Rheumatoid arthritis (RA) is an autoimmune disease characterized by chronic joint inflammation and progressive bone destruction.

Although existing drugs (such as methotrexate, biologics) can relieve symptoms, some patients still face insufficient efficacy or side effects.

In recent years, mesenchymal stromal cells (MSCs) have become a hot topic in RA treatment research due to their unique immunoregulation and tissue repair capabilities. This article will focus on analyzing the clinical mechanism and research progress of MSCs.

The immune regulation mechanism of MSC

MSCs regulate key cells in RA pathology by directly contacting or secreting active substances such as exosomes and cytokines:

1. Inhibits the invasiveness of fibroblast-like synovial cells (RA-FLS)

RA-FLS is one of the "culprits" that cause joint destruction. Its abnormal proliferation and migration can aggravate pannus formation and cartilage degradation.

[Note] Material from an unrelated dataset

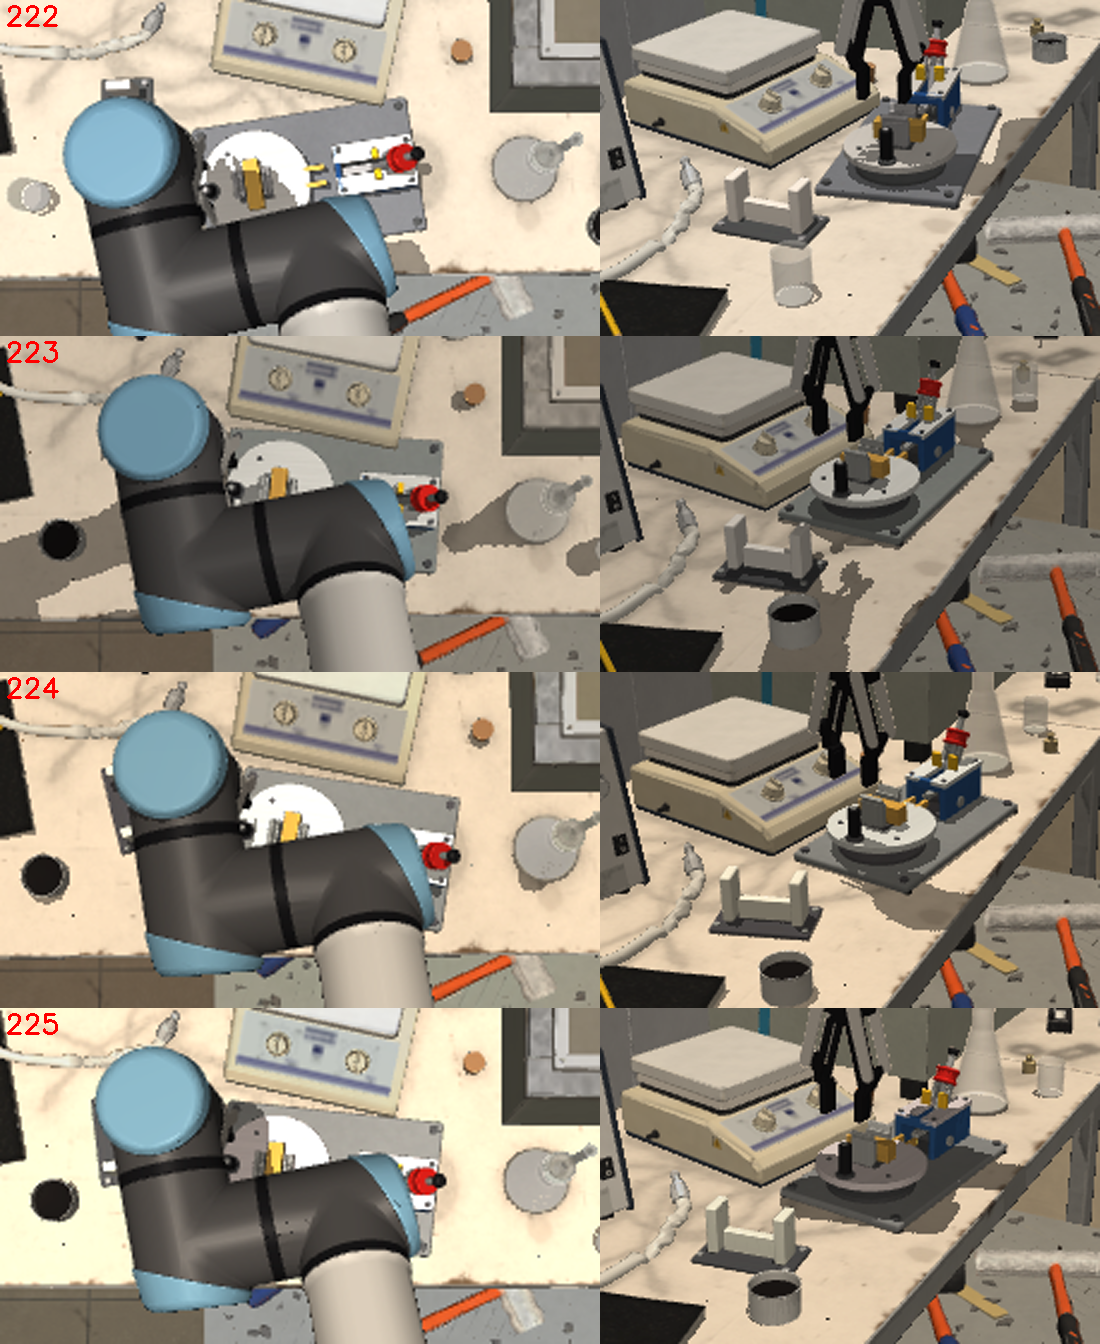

Studies have found that umbilical cord derived MSCs (UC-MSCs) can deliver miRNAs (such as miR-140- 3p, miR-451a) through exosomes, inhibit the expression of pro-inflammatory factors (IL-1β, TNF-α) and matrix metalloproteinases (MMP) in RA-FLS, thereby reducing tissue damage. In addition, MSCs can also down-regulate cadherin 11 (CDH11) levels and block the pro-inflammatory signaling between RA-FLS and immune cells.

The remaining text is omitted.